Christianity in Afghanistan - Page 2
The Establishment of the Church in the Region of Afghanistan
In 224/6 AD Ardashir I and his army rebelled against their Parthian rulers and founded a new Persian dynasty called the Sassanids. Ardashir I expanded the boundaries east and west of his new kingdom by conquering Armenia and India.
Under this new dynasty were the Persian Christians who established themselves as a Persian church participating at first with the church in the west, or Rome and Constantinople, and later developing their independence both theologically and in governance. Many political and doctrinal issues were to create a great schism between the two churches, but the Persian church grew even when under great persecution by the Zoroastrian religious leaders as well as Persian kings.
After the great debate between the churches in the 5th and 6th centuries over the nature of Christ, it was the Persian church who adopted the doctrine of Bishop Nestorius 428, later called Nestorianism, and it was the Persian members who carried the message of Christ throughout the east, even as far as China.
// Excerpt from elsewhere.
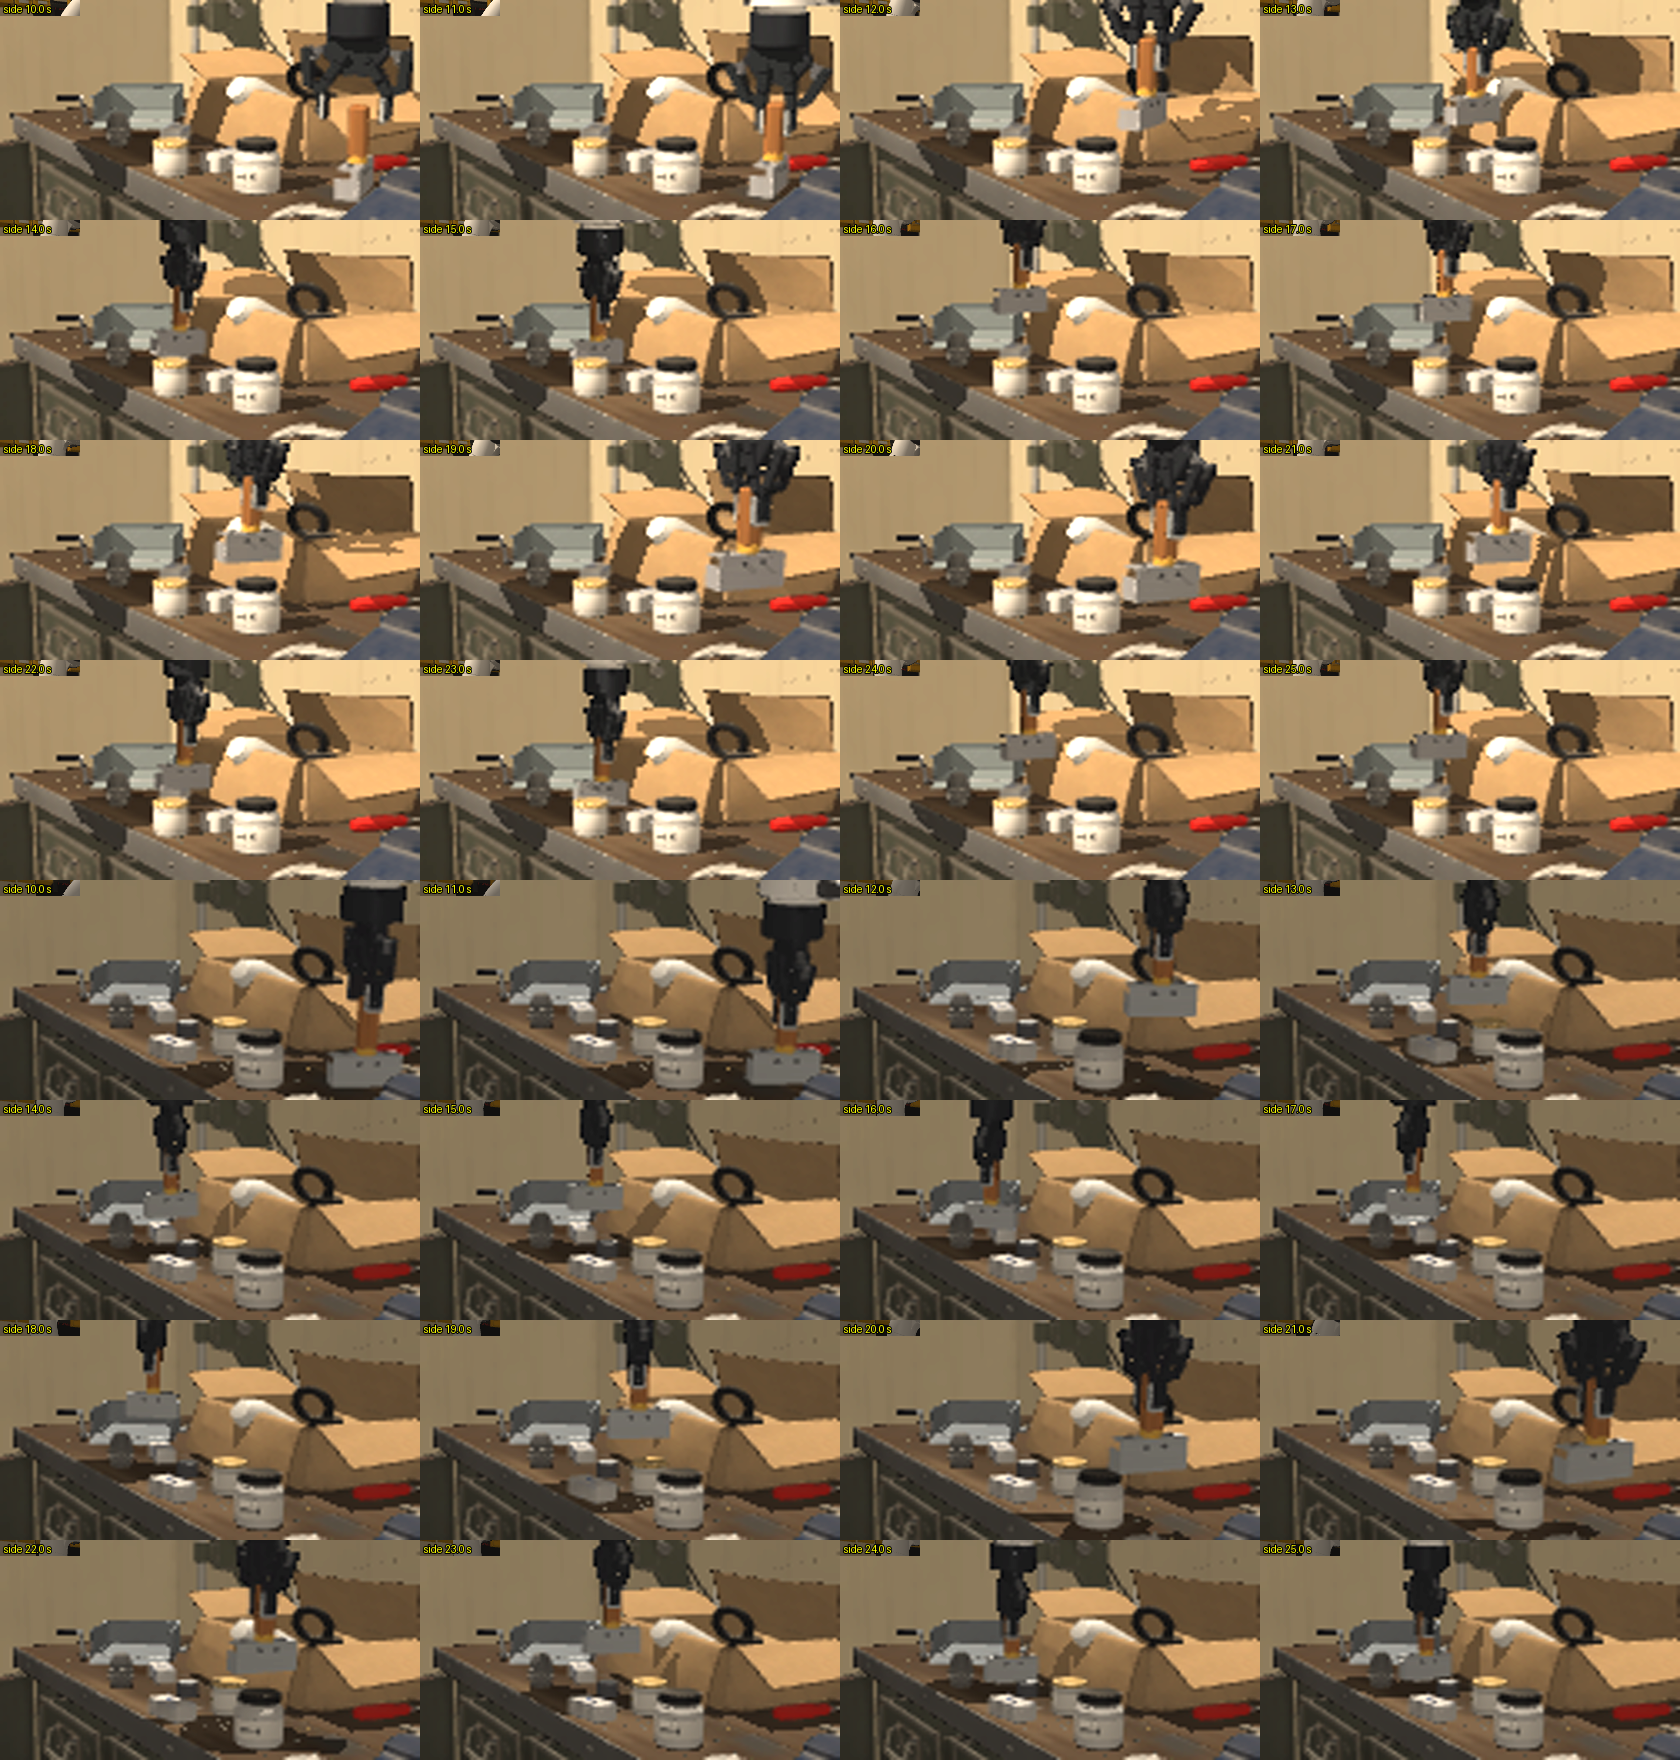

Though the region of Afghanistan seems far from the larger Christian centers of Rome in Europe, Constantinople in Asia Minor, and Edessa and Nisibis in Persia, its members still played a role in at least the Persian church governance and also into the common rivalries among the religious leaders that created havoc in the church at the time.
During the council of Dadyeshu 424 A.D headed by the Patriarch Dadyeshu (421-456), who was head of the Eastern church, bishops and church leaders from throughout the Persian Empire assembled to discuss their future relationship with the church in the west. It was agreed by the council that the leadership of the Persian church was equal to that of the west and that they had the right to rule themselves. One of the members of the council was a bishop by the name of Afrid who is believed to have been a representative of the church stretching from Zaranj to Qandahar.
Mahumd Sistani, Afghan historian, gives details from a letter written in the 6th century in which a problem arose after the appointment of a new Bishop, Sergius, over five major cities in Eastern Persia. These cities were Zaranj, Farah, Khash, Bost, and Rokah or Qandahar, some of the cities which are in existance today in southern Afghanistan.
Another bishop, Afrid of Yazd, claimed that the election of Sergius was unfair and asked for the higher authorities in the Persian church to intervene. (Due to confusion of dates, it is not known if this is the same Afrid that participated in the council of Dadyeshu in 424 A.D.) After the claims of Afrid were reviewed the leaders of the church decided to divide the cities between the two bishops, giving Bishop Afrid of Yazd the cities of Azaraj, Farah, and Khash, and the Bishop Sergius the cities of Bost and Qandahar. Again the dates are confusing, but these events are believed to have occurred during the 5th or 6th century.
In other documents dated in the 6th century Christians in cities such as Herat and Balkh and names of church leaders are also mentioned. These are but a few accounts giving evidence of the existence of Christians and several Christian communities in the region.